Сначала – оговорка о различии между действующими (а точнее – говорящими) лицами первой и второй части. Все люди, с которыми я говорил в первой части, даже если говорил едва ли полчаса, даже если не говорил, но узнал о них через разговор с другими, да что там, даже если они и вовсе не были упомянуты, но жили, неупомянутые, где-то под поверхностью разговора или витали над разговаривающими – со всеми ними я был связан. Со всеми – от молодого Алеши до старых Ховята и Никитича. И хотя последний прямо утверждал, что все это – не мое и не имеет ко мне решительно никакого отношения, но сам знал, что все равно, мое, мое, оттого и рассказывал.
Персонажи второй части в своем большинстве по необходимости – абстрактны, и оттого, по необходимости же, и мертвы. Мертвы, как гофмановские куклы, как «Балаганчик» Поэта, как «Синяя Птица» Метерлинка и Константина Сергеевича. Откуда пришло их решение быть мертвыми – так просто не узнаешь. Да и как узнать, когда непреодолима моя отделенность от них, даже от тех немногих, кто тогда не успел омертветь, по молодости, что ли. Так, одна из центральных фигур этой части, Елбановский, с которым я провел много часов, с которым не только говорил, но и пил, все равно отрезан от моего чувства жизни там, в России, ибо там его не было с 1919-го, так же как и от моего нынешнего чувства жизни здесь, в Англии, ибо он уже и здесь давно в прошлом.
Британская цивилизация веками вырабатывала свое отношение к прошлому, непереводимое в отношение русских к их прошлому. В Англии довлеет абсолют исторического. В России сегодняшняя ситуация всегда перекрывает историю. Отсюда, например, невозможность в Англии предательства как темы. Если очень старый британец, вспоминая школьного товарища по Итону или Мальборо, говорит «О, Джордж был такой хороший парень», то это значит, что он и есть хороший парень, даже если за прошедшие с их последнего матча в регби 66 лет он разорил жену, ограбил фирму и продал родину.

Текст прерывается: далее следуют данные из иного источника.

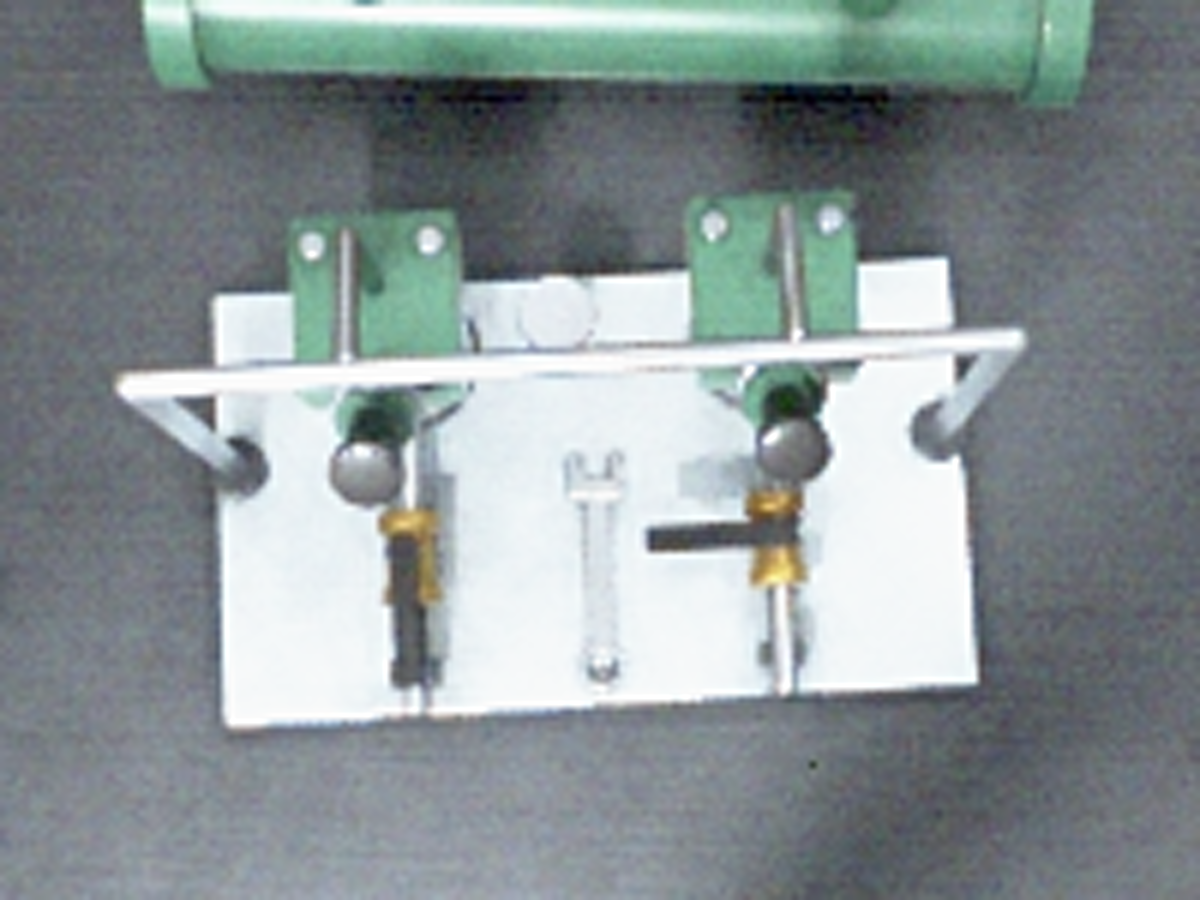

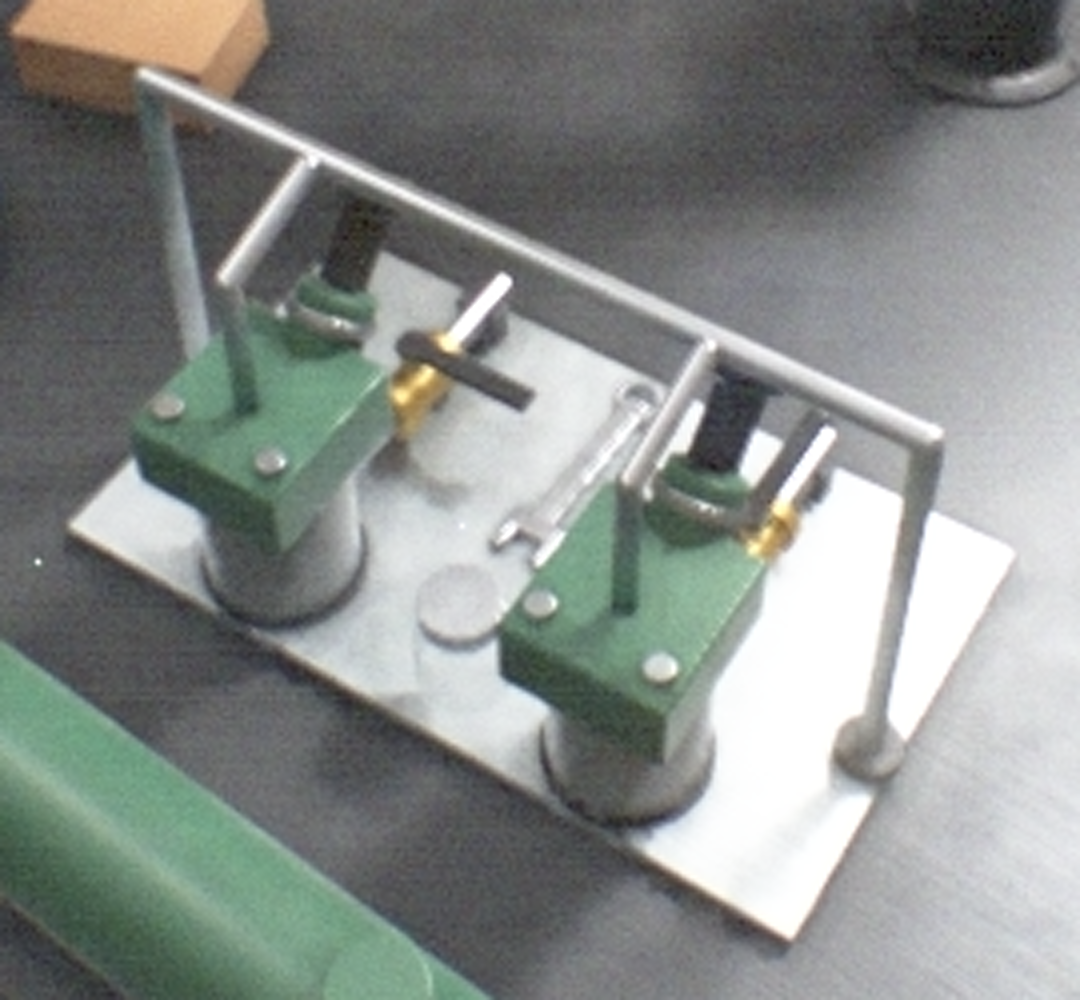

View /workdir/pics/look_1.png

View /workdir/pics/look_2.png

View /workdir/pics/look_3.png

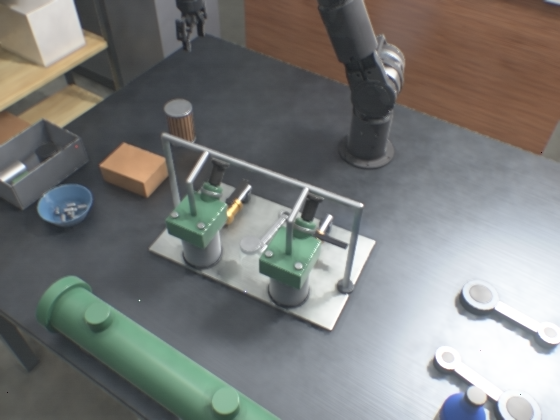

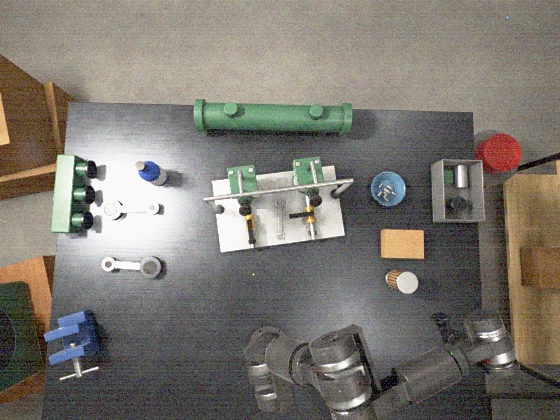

То, чем этот Джордж был, неотменимо. В России человек может идеально себя вести всю свою распроклятую жизнь, но если на сто первом году он сотворит какое-нибудь безобразие, то знакомые скажут: ну да, Сережа был ничего, вроде, ну, держался. Но было в нем за всем этим что-то, ну знаете...
Эта одержимость британцев своим прошлым не столько делает жизнь в Англии чужой для русского завсегдатая, сколько превращает его в чужого самому себе. Да, я завишу от места, и здесь, во второй части, мне ничего не остается, кроме повторения себя в другом и в других, что непривычно, а иногда и просто неприлично. Тогда фразы, абзацы, да что там – целые главы летят в корзину.

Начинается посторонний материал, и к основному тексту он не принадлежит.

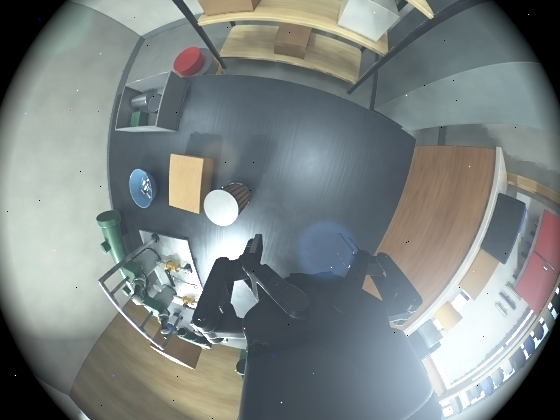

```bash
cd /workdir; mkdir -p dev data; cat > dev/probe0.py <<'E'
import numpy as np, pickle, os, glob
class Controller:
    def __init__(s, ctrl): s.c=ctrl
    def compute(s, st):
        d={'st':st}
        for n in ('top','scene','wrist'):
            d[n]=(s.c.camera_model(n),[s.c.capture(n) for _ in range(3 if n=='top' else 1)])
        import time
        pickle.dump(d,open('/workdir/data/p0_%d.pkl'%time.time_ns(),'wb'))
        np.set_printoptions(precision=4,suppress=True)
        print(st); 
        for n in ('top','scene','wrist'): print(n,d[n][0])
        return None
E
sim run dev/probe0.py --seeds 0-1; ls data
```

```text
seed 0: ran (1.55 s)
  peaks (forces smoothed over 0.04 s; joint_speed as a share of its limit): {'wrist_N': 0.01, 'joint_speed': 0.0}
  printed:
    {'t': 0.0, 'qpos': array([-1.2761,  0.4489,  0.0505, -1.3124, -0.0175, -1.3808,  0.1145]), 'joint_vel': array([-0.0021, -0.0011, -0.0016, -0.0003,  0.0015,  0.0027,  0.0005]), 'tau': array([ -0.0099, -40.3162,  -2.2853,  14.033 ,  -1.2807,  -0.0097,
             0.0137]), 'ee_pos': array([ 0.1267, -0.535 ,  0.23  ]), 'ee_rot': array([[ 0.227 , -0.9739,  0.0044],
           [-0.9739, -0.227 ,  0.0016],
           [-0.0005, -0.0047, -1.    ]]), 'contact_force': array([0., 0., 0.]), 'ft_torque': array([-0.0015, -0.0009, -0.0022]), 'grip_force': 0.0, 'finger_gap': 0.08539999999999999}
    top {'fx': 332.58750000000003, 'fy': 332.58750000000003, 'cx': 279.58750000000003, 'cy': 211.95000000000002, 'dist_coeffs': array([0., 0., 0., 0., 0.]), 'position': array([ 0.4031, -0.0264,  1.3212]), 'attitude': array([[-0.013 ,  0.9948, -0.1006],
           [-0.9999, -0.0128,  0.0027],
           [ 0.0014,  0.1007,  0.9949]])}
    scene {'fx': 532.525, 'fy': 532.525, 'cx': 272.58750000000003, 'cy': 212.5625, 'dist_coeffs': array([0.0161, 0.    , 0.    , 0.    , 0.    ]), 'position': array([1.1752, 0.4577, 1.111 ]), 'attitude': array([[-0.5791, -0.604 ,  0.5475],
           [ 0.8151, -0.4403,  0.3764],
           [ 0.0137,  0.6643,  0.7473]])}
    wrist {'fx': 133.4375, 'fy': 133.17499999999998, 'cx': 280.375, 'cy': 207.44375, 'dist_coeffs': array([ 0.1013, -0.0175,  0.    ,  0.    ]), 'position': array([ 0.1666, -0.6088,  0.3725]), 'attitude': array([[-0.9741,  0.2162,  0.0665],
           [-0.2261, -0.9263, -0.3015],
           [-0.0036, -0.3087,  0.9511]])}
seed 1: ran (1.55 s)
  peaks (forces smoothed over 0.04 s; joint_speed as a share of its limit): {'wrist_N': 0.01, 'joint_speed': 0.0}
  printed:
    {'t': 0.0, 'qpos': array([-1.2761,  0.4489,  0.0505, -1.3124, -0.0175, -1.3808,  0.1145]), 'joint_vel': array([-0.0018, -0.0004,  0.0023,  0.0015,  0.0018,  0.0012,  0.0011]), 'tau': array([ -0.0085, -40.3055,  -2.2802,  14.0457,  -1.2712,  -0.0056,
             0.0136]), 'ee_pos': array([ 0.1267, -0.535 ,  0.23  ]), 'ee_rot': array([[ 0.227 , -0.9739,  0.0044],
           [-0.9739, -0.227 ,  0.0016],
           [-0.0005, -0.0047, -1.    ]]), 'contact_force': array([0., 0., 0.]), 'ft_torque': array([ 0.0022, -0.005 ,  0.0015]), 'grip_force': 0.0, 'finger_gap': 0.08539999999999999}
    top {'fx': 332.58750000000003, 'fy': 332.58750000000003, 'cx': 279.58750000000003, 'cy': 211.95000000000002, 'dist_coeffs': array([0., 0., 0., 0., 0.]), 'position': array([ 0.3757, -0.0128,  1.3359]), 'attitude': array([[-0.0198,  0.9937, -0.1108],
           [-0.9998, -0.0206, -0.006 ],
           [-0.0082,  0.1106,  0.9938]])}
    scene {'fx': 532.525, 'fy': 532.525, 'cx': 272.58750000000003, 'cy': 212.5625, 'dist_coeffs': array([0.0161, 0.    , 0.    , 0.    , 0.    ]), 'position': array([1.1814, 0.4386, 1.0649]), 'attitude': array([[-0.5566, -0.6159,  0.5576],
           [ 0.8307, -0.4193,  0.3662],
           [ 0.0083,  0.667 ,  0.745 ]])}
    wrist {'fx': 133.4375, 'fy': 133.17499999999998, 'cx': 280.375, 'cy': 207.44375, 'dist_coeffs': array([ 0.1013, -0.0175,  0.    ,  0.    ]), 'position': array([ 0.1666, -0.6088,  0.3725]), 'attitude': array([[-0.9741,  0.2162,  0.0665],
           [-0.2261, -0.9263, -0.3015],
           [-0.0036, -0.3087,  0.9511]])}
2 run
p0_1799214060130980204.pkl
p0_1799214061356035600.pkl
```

Я не был готов оставить мои бесплодные поиски даже и тогда, когда порвалась последняя нить, связывающая меня с Михаилом Ивановичем. Это – не нить истории вообще, а личной истории каждого, у кого такая история имелась. Очнувшись после второй войны, люди первой восприняли себя как факт истории, не получившей в них завершения, на которое они рассчитывали или надеялись. Затянувшаяся весна 1945-го принесла им легкую старческую эйфорию и горы грязного снега от Темзы и Сены до Вислы и Волги. Настоящего у них не было, а прошлое осталось где-то далеко за 1939-м, не то в Москве или Петербурге, не то в Берлине или Париже. Иным – как Шульгину – пришлось немало потрудиться, чтобы не сгинуть для сомнительного будущего, а иные – как Премьер – всю оставшуюся жизнь потратили, чтобы остаться в своем еще более сомнительном прошлом. Для Михаила Ивановича прошлое потеряло смысл задолго до того, как оно кончилось. Сигналы из него задерживались или вовсе не доходили.